The feel and look of mud pies in the summer, in Colorado. Cool and wet, thick, with the sweet smell of damp clay I'd later experience as a novice potter. Sitting on the ground in shorts and sleeveless shirt, maybe five years old. Pure happiness, because these wet pies were perfect for the hands to form. You had to make sure there were no dry spots. And made well, they looked exactly like thick, shiny, irresistible chocolate. They had to be not too thin or too thick--about 3/4 inch thick was just right. They could be enjoyed and imagined about only as long as they stayed wet in that hot sun. Which wasn't long. Mud pies-and a kind of confident satisfaction that making them brought about. And after making them, the soft cool life in the hands. A kind of tingling...
Hot Tub/Cold Tub
I walk into the Kabuki Baths in San Francisco, low-lit and with music in the background, hoping for a return to myself. First I step into the large hot tub. It is irresistible as a beginning and a "home" in this process. The immediate physical relaxation is a shock, though the mind is not yet quiet. The shock is to suddenly be nourished, utterly embraced by this warm water. (Six billion other poor souls, I think, are not so nourished at this moment.) Is this the intimation of heaven? This state, even beyond physical well-being, in which personal worries and mental churnings begin abating? In which something bigger than myself, yet a part of me, arises?

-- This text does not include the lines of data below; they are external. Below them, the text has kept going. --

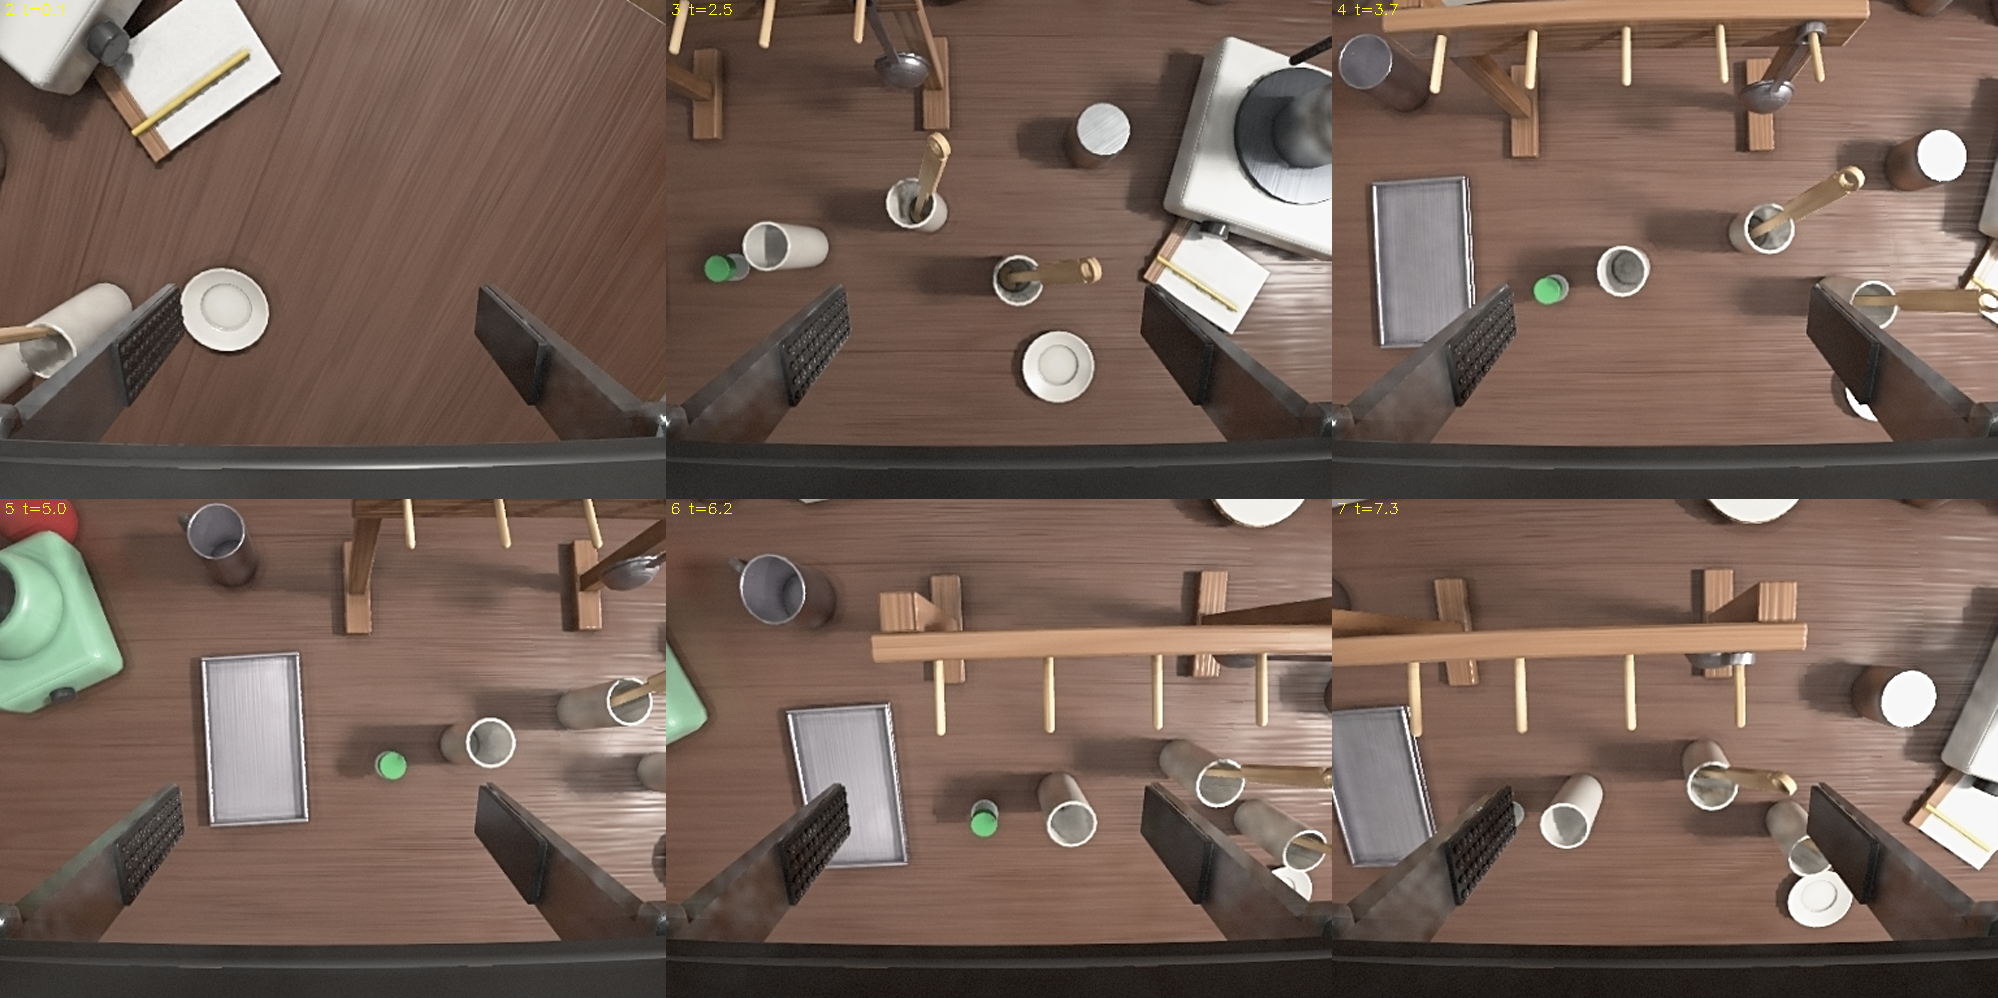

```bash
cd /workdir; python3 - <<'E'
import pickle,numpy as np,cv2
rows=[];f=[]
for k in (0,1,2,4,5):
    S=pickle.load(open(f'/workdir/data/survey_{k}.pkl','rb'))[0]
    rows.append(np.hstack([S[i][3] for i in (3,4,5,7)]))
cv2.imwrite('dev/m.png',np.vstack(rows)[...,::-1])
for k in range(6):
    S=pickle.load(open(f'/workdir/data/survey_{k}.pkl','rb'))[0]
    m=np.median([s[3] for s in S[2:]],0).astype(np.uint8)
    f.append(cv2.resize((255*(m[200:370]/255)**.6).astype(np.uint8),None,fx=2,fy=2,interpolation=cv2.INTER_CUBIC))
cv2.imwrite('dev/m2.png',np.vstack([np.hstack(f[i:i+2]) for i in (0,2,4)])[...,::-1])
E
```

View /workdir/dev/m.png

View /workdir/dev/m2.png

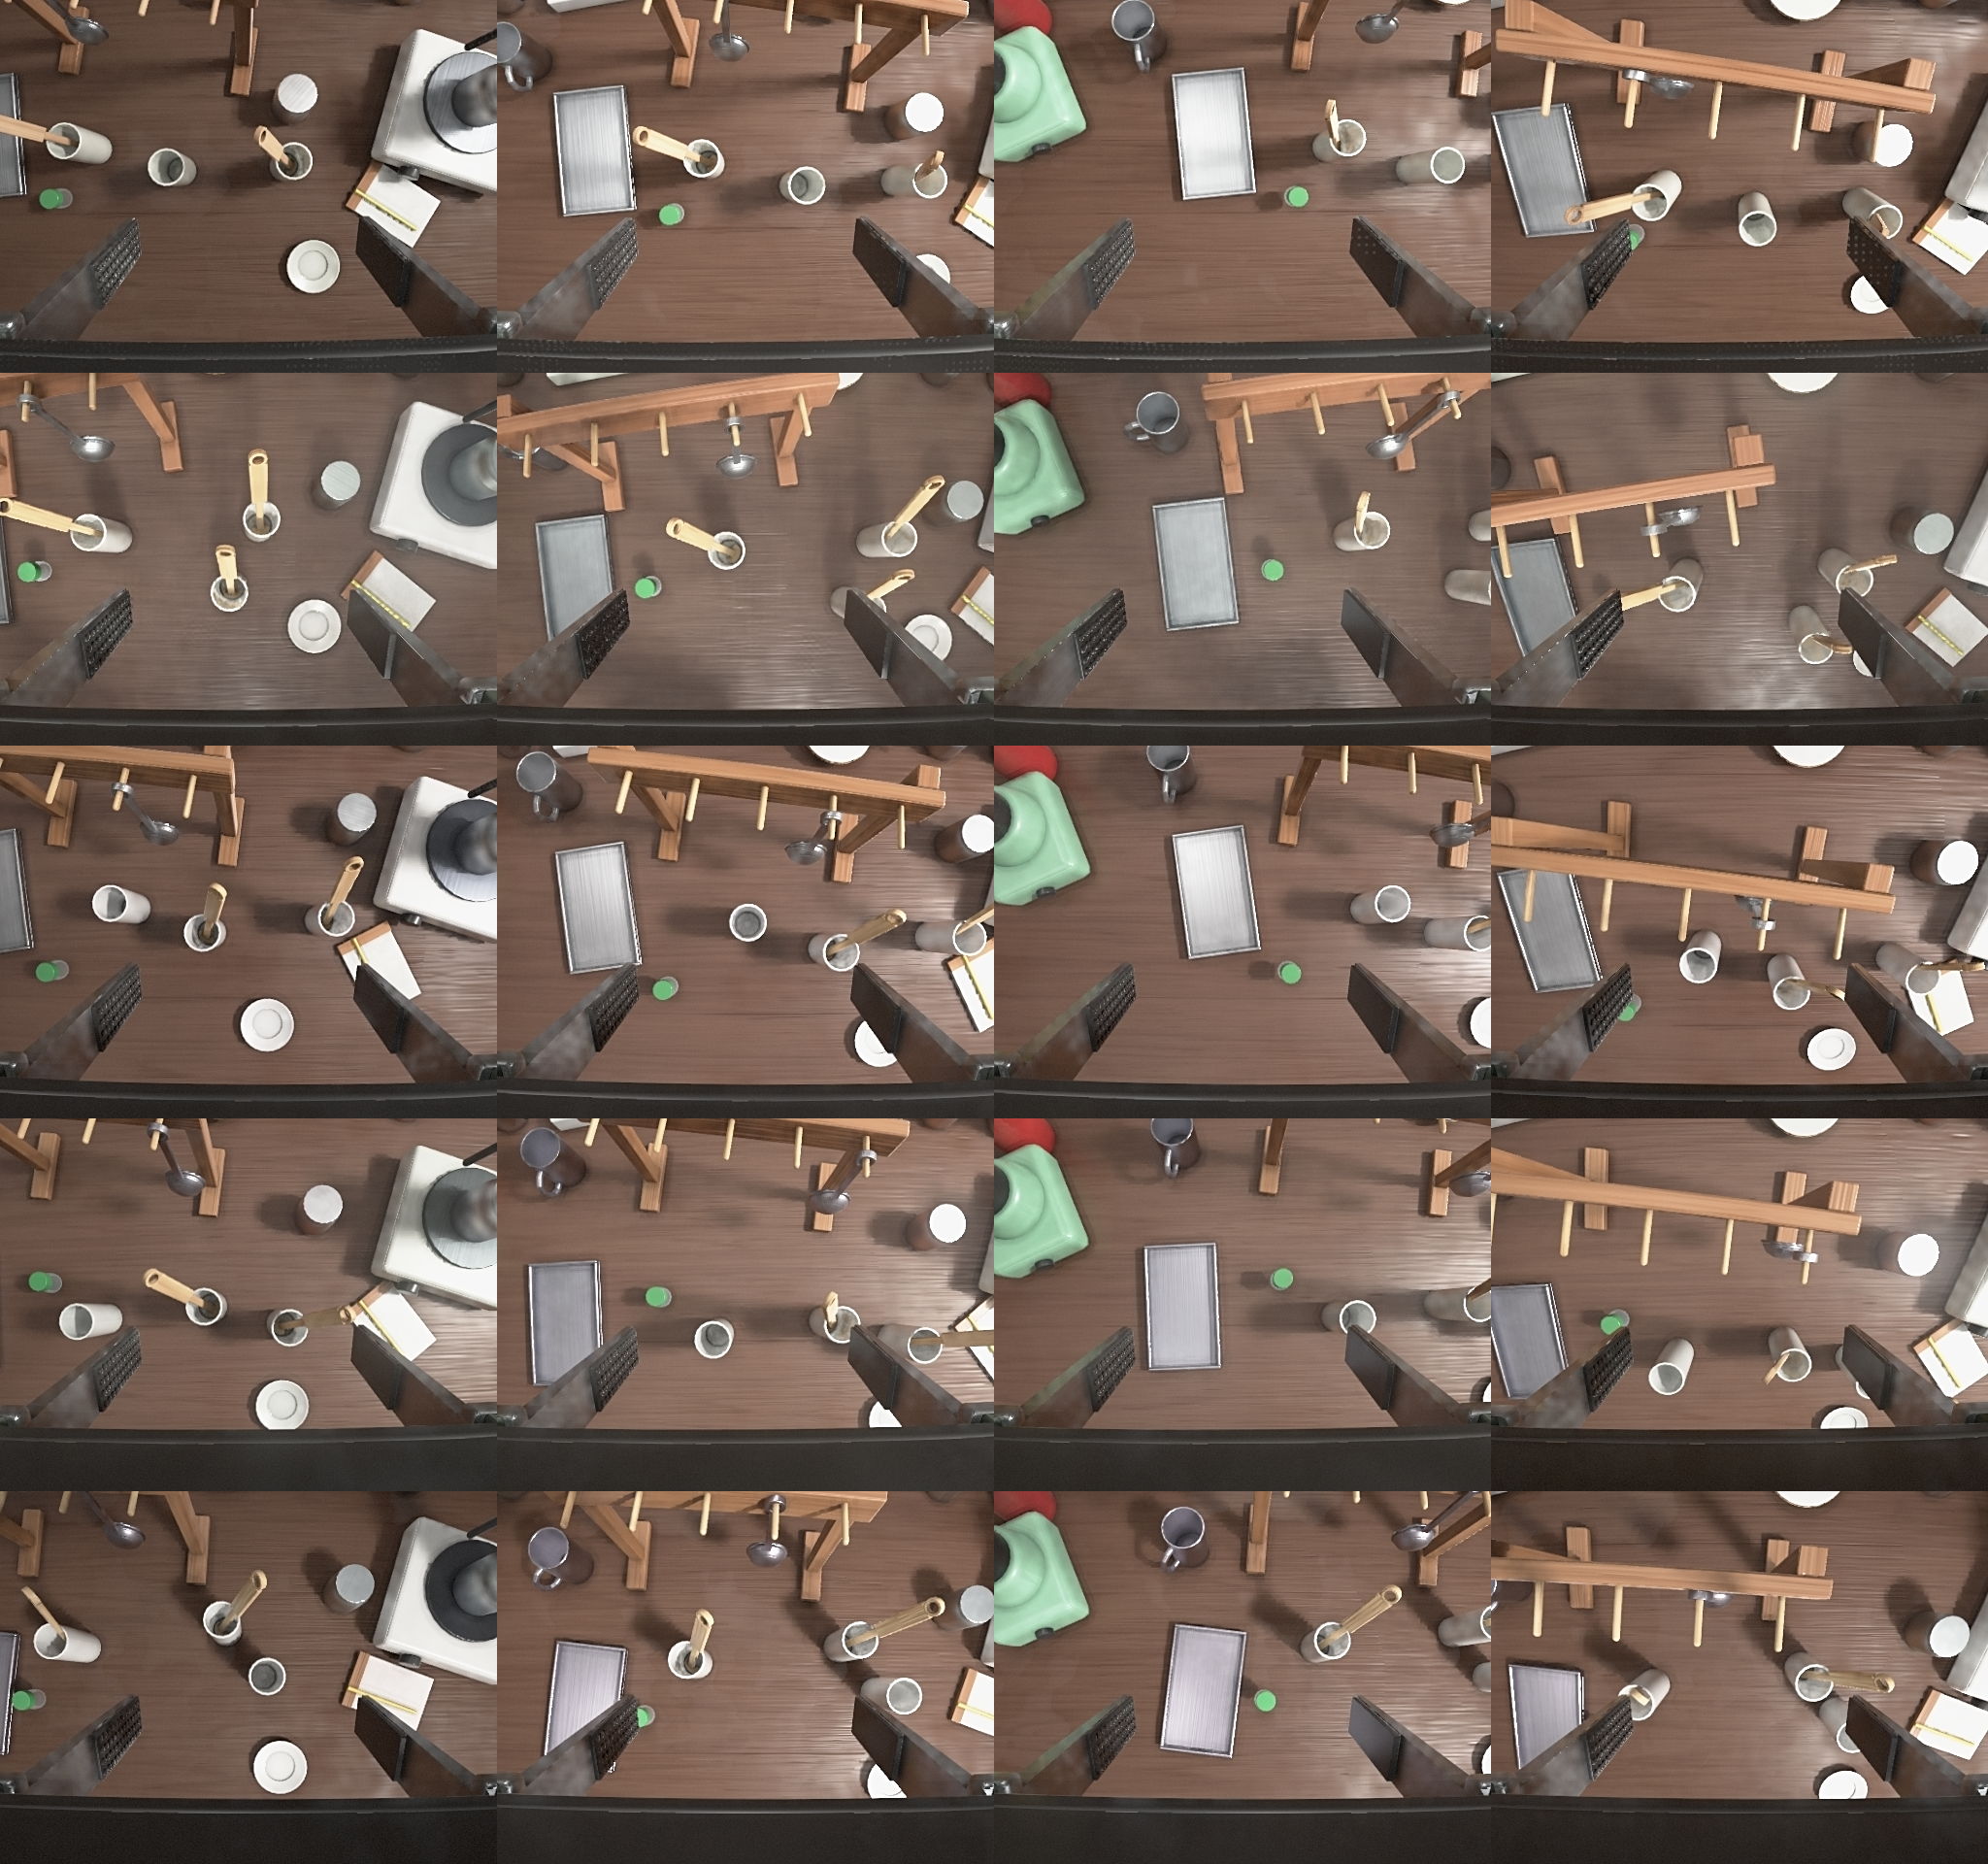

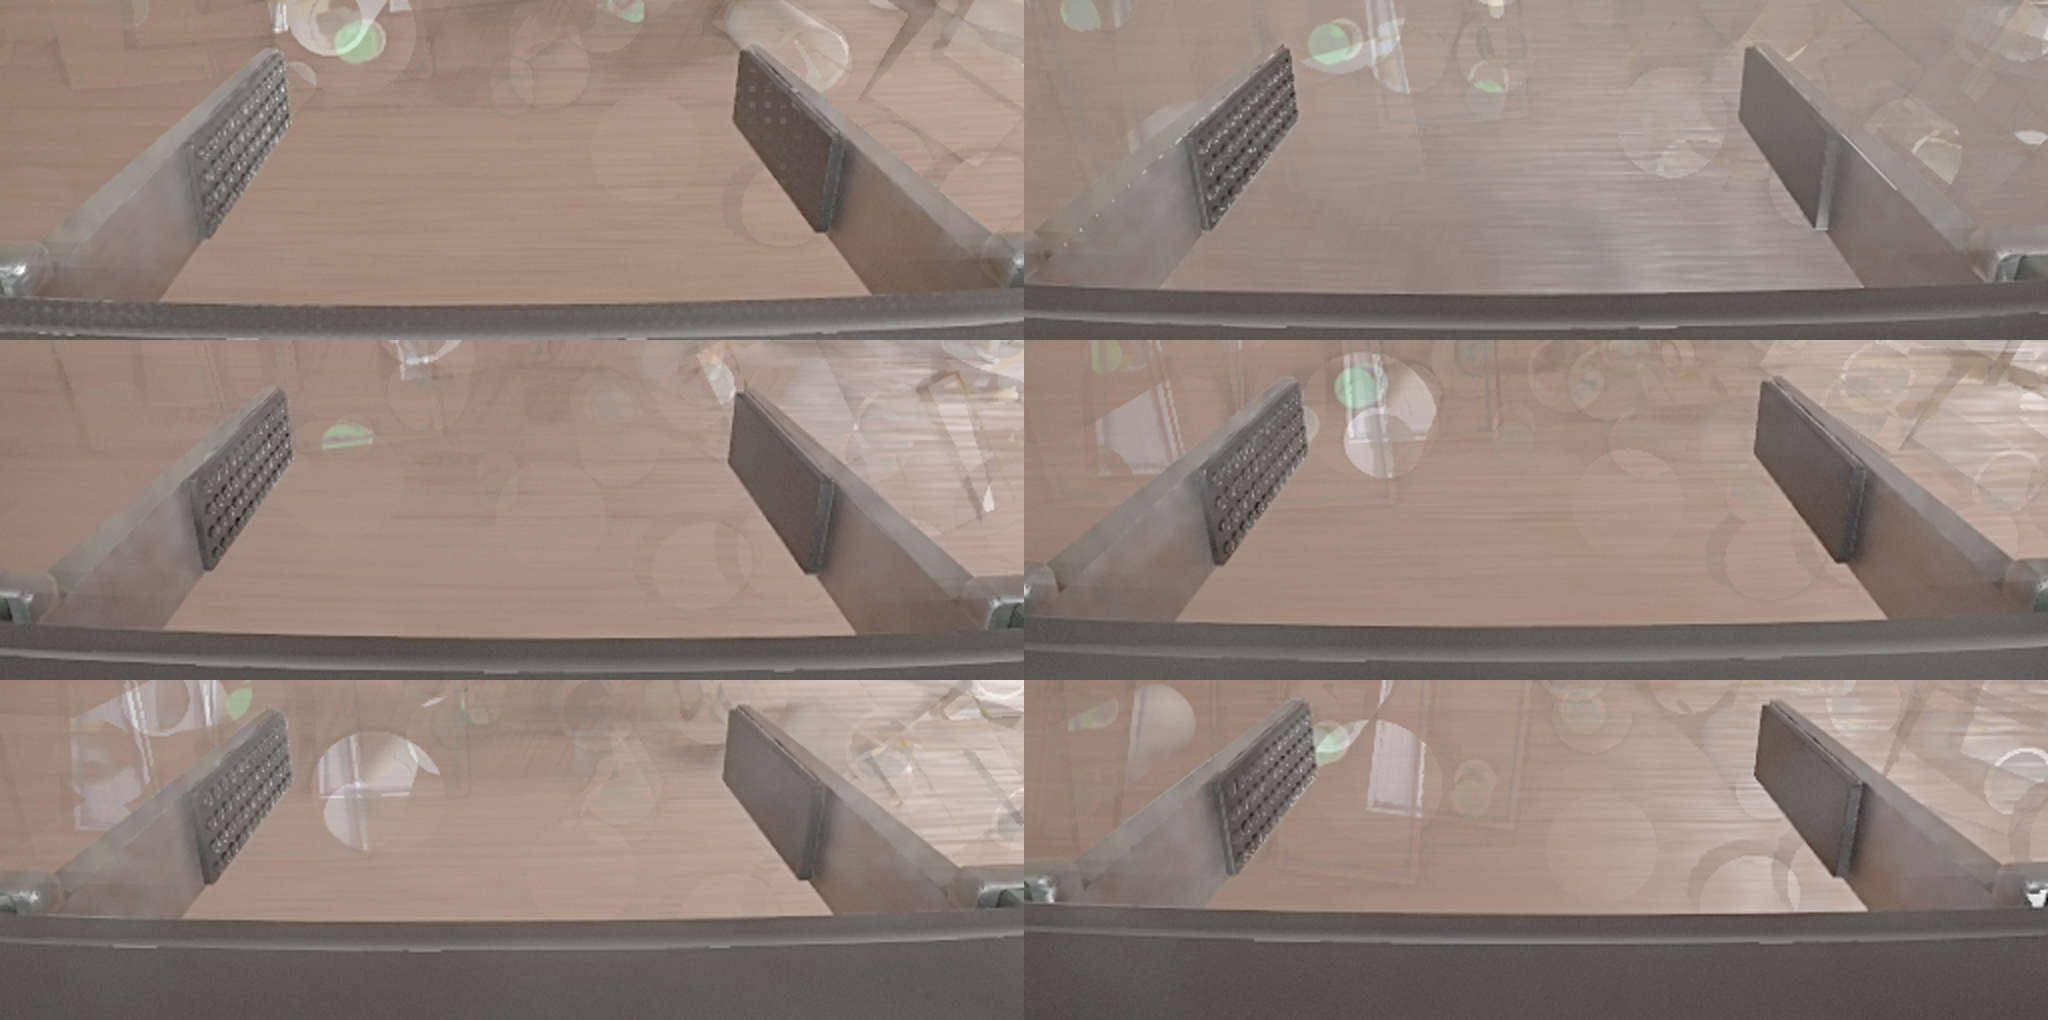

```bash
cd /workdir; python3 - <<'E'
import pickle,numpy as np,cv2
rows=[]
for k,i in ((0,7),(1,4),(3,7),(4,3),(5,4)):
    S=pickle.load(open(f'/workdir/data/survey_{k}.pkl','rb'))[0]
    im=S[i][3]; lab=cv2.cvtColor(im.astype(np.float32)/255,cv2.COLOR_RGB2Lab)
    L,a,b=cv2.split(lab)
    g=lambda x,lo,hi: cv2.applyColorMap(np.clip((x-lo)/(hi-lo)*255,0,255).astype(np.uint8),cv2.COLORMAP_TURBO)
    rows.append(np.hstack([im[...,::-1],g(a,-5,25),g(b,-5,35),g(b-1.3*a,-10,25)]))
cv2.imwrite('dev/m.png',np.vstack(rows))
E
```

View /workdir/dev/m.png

The other women are naked too, beautiful as much for their silence (and the rule of silence prevails here) as for their bodies. And bodies are all, without exception, unexpectedly beautiful here.
So I begin. The hot tub begins to allow for release. Release, release and more release. The steam room and sauna are a part of this too-and all, with the exception of the steam room mechanism, in silence, music. I return to the hot tub several times during these two hours.
When I first started coming here, dramatic insights inevitably appeared to me in the hot tub. Now help comes to me there more gently, in intimations, subtle turns of state suggesting new directions.
But it is the cold tub that is really full of mystery.
It sits in the middle of the room, mostly unvisited. It is very, very cold-small and still. Women put their feet into it, sometimes go in up to their waists, shiver, gasp, and quickly step out. Yet the cold tub holds real magic. I enter it with my hands held over my lower back, suspecting that the kidneys detest sudden cold. As my lower body adapts, I let go and go under to my shoulders. And stay there. That's the point. Through at least the count of 15. The body begins to adapt by that time (though my hands and feet still protest) and something extraordinary happens with the mind.
Suddenly, I can really hear whatever music is in the background. If I want or need to concentrate on something or someone, I can, and without distraction. The strong physical sensation and how it changes, leads, to my surprise, to a new capacity for mental concentration. It's so seldom, ordinarily, that I can stay with an unpleasant sensation long enough for it to become its opposite. But I do here. Because when I get out of the cold tub, it's as though I've been touched and blessed and brought to well being in every part of myself. Even the sublime comfort of the hot tub cannot compare.
Writing in May
Now that the early morning overcast has lifted, this day's warmth, the scents of new growth everywhere, the jasmine on the fence, irises, the wet ground, fresh grass, are almost too much. Too much to take in; so overwhelming to some unknown body in myself that they almost literally make my heart hurt. I wonder how I can ever digest this; the food is too rich.
Then I sit in front of this paper, trying to relate this, thinking there's no way written words can possibly vibrate as the body does when touched by vibrating Nature in May. But what there is at times during the process of writing--it's happening now--is a kind of hovering, a silence as the words emerge. This can happen because luckily, it takes more time to write these words than to speak them. It is during this time, this hovering, the almost leisurely space of time needed for words to flow into ink, that something extraordinary can happen. I can dwell in the true energetic echo of impressions as I write about them-allowing them go on working in me, in this stolen, sacred hovering, this waiting.
Then the words are something alive, really breathing. Maybe they even become a kind of holograph of the meadow, the trees, path, creek-which needs the writer for its full processing. I realize that this is why I write: for this truly alchemical process.